Encontro ocorreu depois ordem do STF para investigar vazamentos no caso Banco Master
O presidente Luiz Inácio Lula da Silva recebeu, em Brasília, o ministro Alexandre de Moraes, do Supremo Tribunal Federalista, além do novo ministro da Justiça, Wellington César Lima e Silva, e do secretário próprio da Receita Federalista do Brasil, Robinson Barreirinhas. Também participaram representantes do Banco Medial do Brasil, do Ministério da Rancho e da Polícia Federalista.
A reunião ocorreu dois dias depois de Moraes instituir a início de um questionário para apurar possíveis vazamentos de dados fiscais envolvendo sua família no contexto das investigações do Banco Master.
Ministro da Justiça minimiza foco no caso Master
Apesar da proximidade temporal com a decisão do STF, Wellington César afirmou que o caso Banco Master não foi o tema meão do encontro. Segundo ele, a tarifa principal foi a pronunciação entre órgãos do Estado para o combate ao violação organizado.
“O tema foi tratado uma vez que eixo”, afirmou o ministro ao jornal Folha de S.Paulo. “É uma diretriz de órgãos de Estado que não se preocupa com nenhuma particularidade específica.
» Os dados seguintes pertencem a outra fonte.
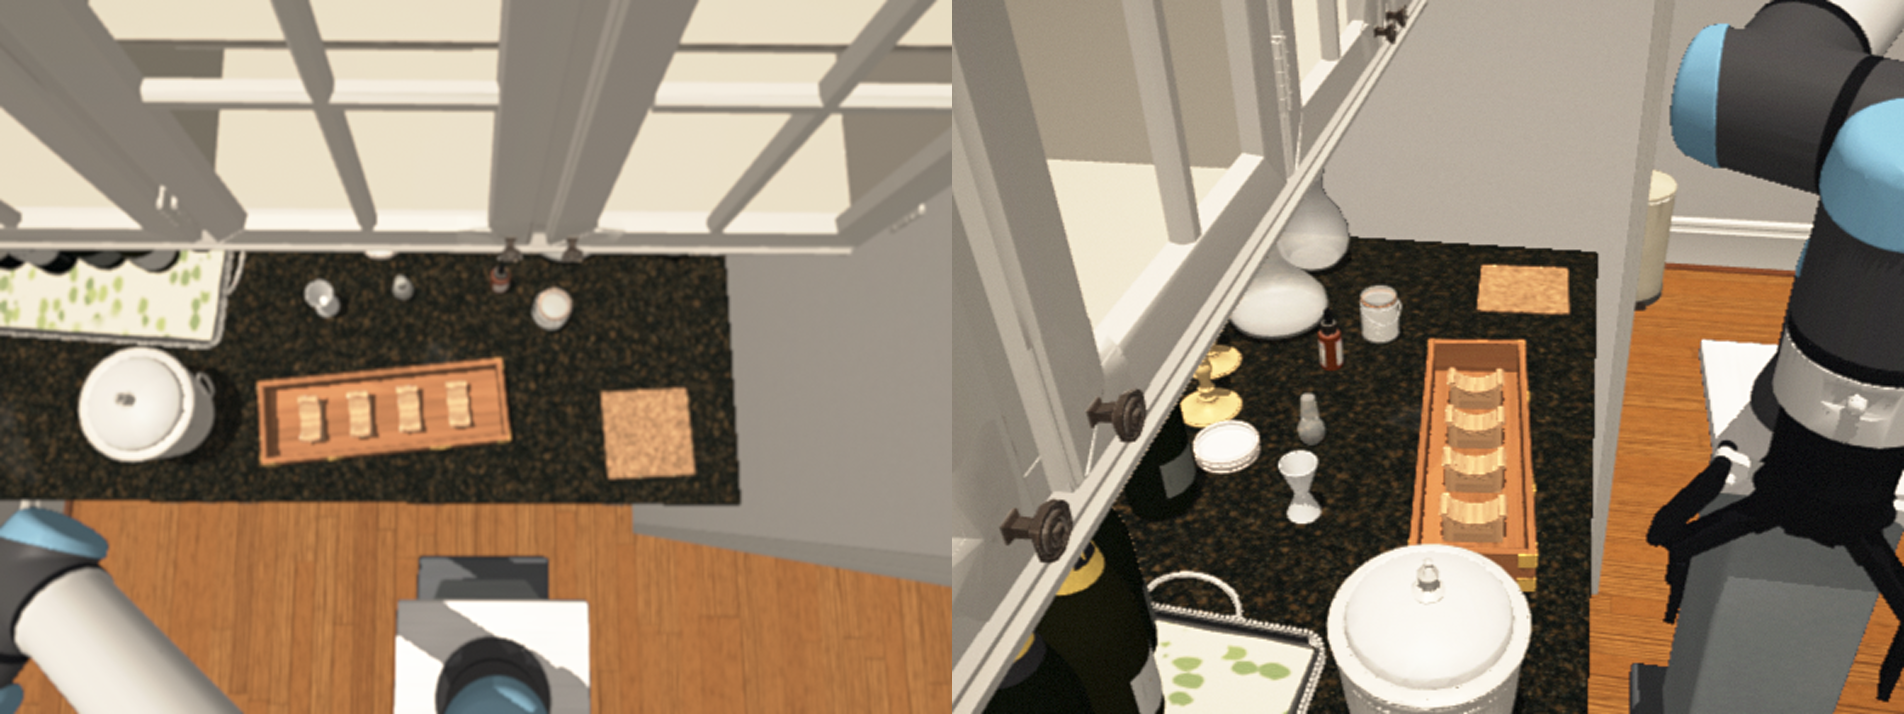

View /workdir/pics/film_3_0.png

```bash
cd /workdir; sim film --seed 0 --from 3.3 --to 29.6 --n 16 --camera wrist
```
Por outro lado, não vai deixar de atuar contra todos aqueles que se ajustem a esse perfil.”
O encontro não constava inicialmente na agenda solene do presidente e só foi registrado depois sua realização.
Governo nega reação a conflitos institucionais
Wellington César também rejeitou a versão de que Lula teria convocado a reunião em razão de ruídos ou tensões entre os órgãos envolvidos.
“Eu acho que há uma constatação de que o tamanho do problema justifica e merece uma conjugação de esforços dessa graduação”, declarou.
Além dos já citados, estiveram presentes o ministro da Rancho, Fernando Haddad, o diretor do Banco Medial, Gabriel Galípolo, o ministro-chefe da Secretaria de Informação Social, Sidônio Palmeira, o procurador-geral da República, Paulo Gonet, o diretor-geral da Polícia Federalista, Andrei Rodrigues, e o secretário-executivo do Ministério da Rancho, Dario Durigan.
Integração entre órgãos é defendida por Wellington César
O ministro da Justiça destacou que a integração entre Receita Federalista, Polícia Federalista, Ministério Público e Judiciário é principal para dar efetividade às investigações e uniformizar procedimentos, respeitando as competências institucionais.
“Na prática, significa expressar que a Receita Federalista, a Polícia Federalista atuam num primeiro momento na persecução, no combate a esses crimes, mas, num determinado momento, o Ministério Público precisa entrar, o Judiciário precisa se pronunciar e ajustar essa sintonia de uma vez que isso suceder, uma vez que uniformizar procedimentos, respeitadas as garantias e a autonomia de cada um desses órgãos”, afirmou.
Segundo ele, novas reuniões com secretários especiais estavam previstas ao longo da tarde para aprofundar a cooperação entre os Poderes e outras instituições.
“Nós não podemos falar de racionalidade, de pronunciação, de integração se estabelecermos um teto ordinário para essas iniciativas”, disse. Para Wellington César, envolver todos os parceiros institucionais é a única forma de viabilizar essa coordenação.